La politique mondiale a connu une période tumultueuse, et le mois dernier n'a pas dérogé à la règle. Friedrich Merz (photo) s'est glissé dans son poste de chancelier allemand après avoir échoué à un premier tour de scrutin au parlement - le premier échec d'un premier tour de scrutin dans l'après-guerre, ce qui témoigne de l'instabilité et de l'incertitude qui règnent actuellement dans la politique allemande.
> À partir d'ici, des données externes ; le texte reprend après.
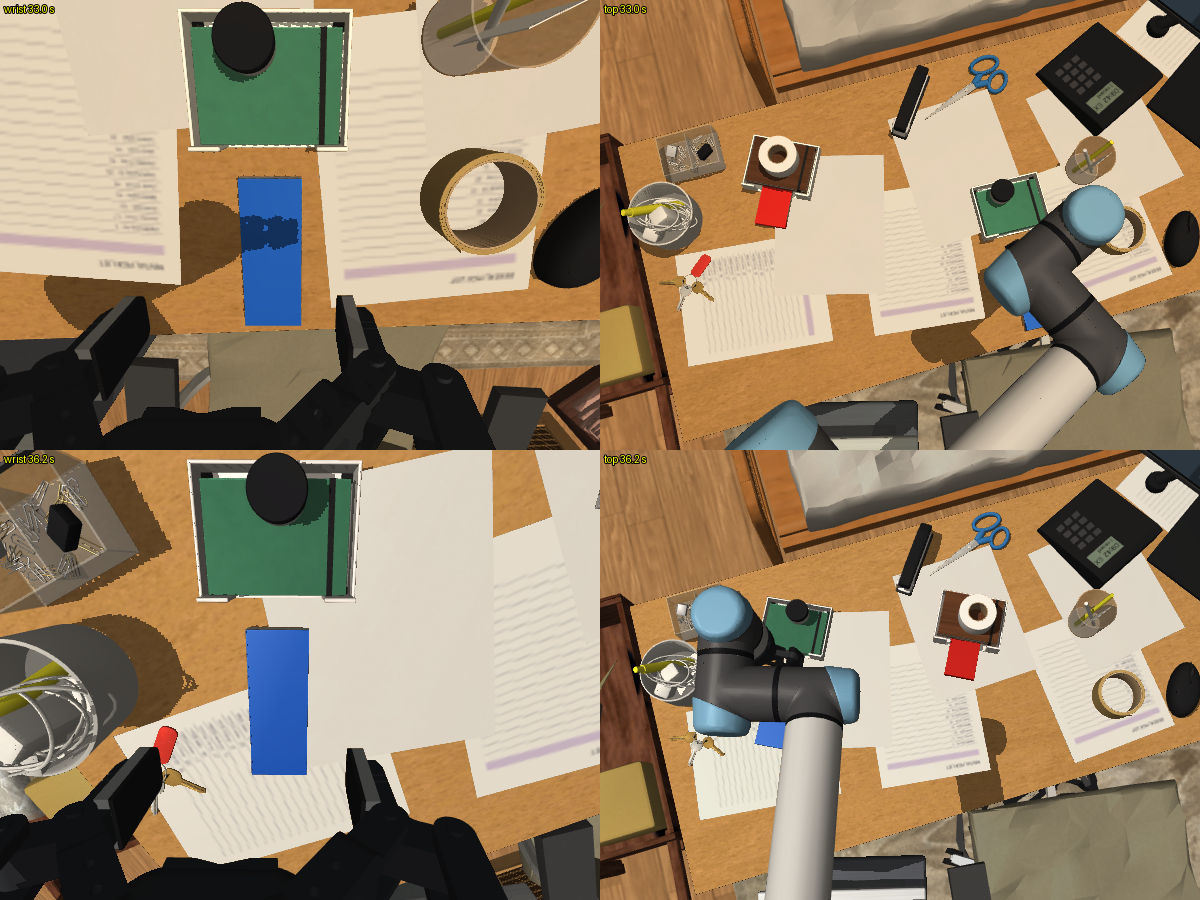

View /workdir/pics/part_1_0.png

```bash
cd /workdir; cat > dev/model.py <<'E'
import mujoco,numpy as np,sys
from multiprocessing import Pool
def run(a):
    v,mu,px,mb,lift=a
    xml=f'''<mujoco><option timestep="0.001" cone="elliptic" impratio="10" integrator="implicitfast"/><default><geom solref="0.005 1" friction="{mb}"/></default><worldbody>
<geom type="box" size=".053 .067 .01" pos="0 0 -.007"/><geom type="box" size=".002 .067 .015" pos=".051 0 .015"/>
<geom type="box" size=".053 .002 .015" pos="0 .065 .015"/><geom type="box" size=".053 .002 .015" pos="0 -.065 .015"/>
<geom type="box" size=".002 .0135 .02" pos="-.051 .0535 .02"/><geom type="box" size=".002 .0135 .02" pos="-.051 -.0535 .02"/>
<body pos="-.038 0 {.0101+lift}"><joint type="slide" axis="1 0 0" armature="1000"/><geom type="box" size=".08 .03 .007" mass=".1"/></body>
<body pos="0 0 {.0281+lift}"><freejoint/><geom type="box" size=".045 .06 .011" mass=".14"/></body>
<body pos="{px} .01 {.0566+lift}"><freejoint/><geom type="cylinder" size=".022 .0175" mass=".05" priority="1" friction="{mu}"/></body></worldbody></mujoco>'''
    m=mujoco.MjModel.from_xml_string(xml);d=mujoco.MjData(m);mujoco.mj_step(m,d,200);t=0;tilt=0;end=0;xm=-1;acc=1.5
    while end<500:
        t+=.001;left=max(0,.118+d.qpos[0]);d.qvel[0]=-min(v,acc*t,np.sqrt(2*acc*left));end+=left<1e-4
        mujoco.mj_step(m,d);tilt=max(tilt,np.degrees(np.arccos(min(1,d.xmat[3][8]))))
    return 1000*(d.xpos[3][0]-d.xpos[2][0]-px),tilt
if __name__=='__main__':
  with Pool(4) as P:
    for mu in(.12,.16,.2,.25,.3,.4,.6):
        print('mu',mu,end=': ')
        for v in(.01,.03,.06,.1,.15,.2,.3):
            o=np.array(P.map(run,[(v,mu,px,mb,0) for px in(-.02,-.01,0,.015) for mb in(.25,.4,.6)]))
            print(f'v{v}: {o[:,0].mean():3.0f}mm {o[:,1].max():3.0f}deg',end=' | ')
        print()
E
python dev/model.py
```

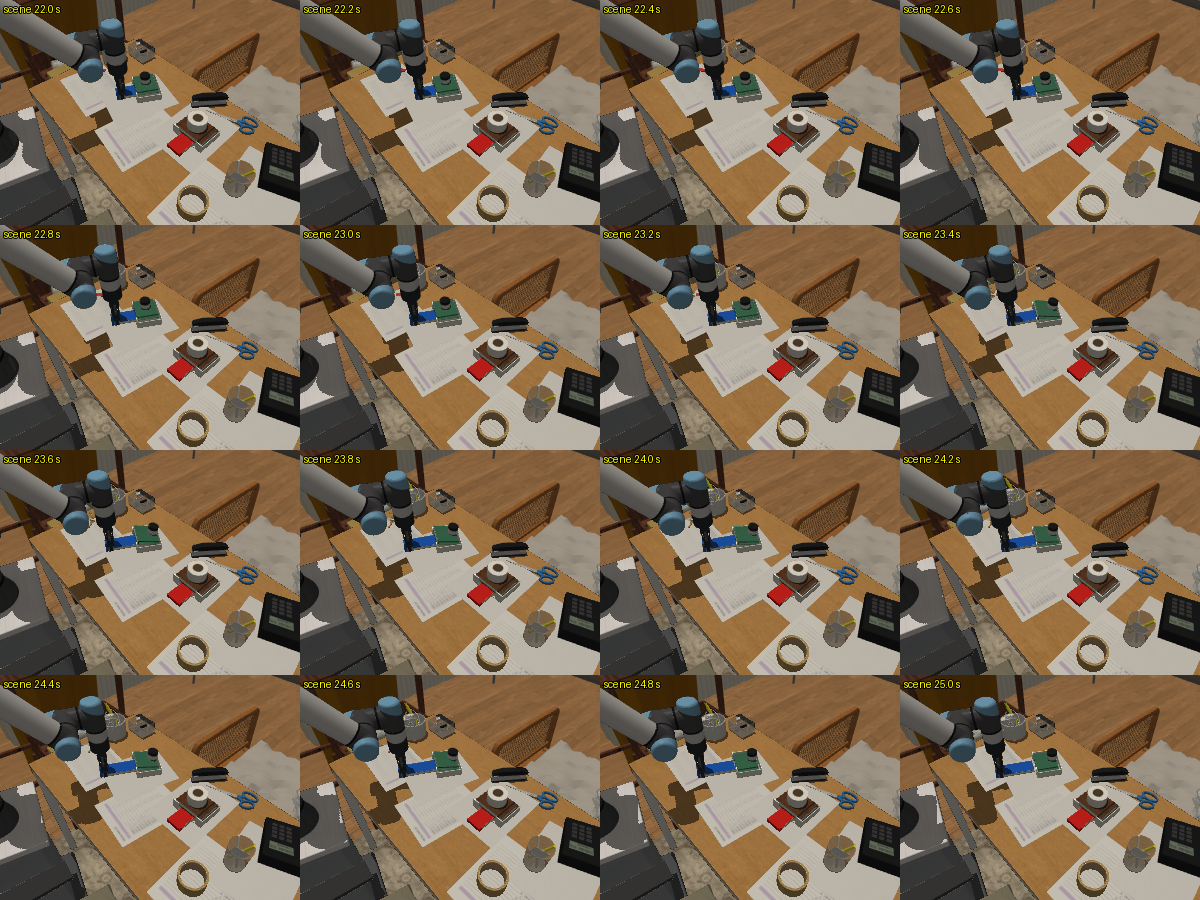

Bien que cela ne soit pas une bonne nouvelle pour Merz ou pour l'Allemagne dans son ensemble, la chancelière a apparemment passé l'éponge et a immédiatement cherché à jeter des ponts avec d'autres dirigeants européens. Quel est donc le statut de l'une des principales économies européennes et que disent ces querelles politiques sur la force et la sécurité de l'économie allemande ?
Querelles politiques
Le vote en faveur de la nomination de M. Merz au poste de chancelier intervient à la suite des élections fédérales qui se sont tenues en février de cette année. Celles-ci ont eu lieu sept mois plus tôt que prévu en raison de l'effondrement de la coalition au pouvoir, lorsque l'ancien dirigeant Olaf Scholz a retiré le ministre des finances Christian Lindner de son cabinet, ce qui a entraîné la sortie de son parti de la coalition. Les élections ont vu la CDU/CSU augmenter sa proportion de voix à 28,5 %, mais l'Alternative pour l'Allemagne, parti d'extrême droite, a vu la sienne doubler, ce qui en a fait le principal parti d'opposition.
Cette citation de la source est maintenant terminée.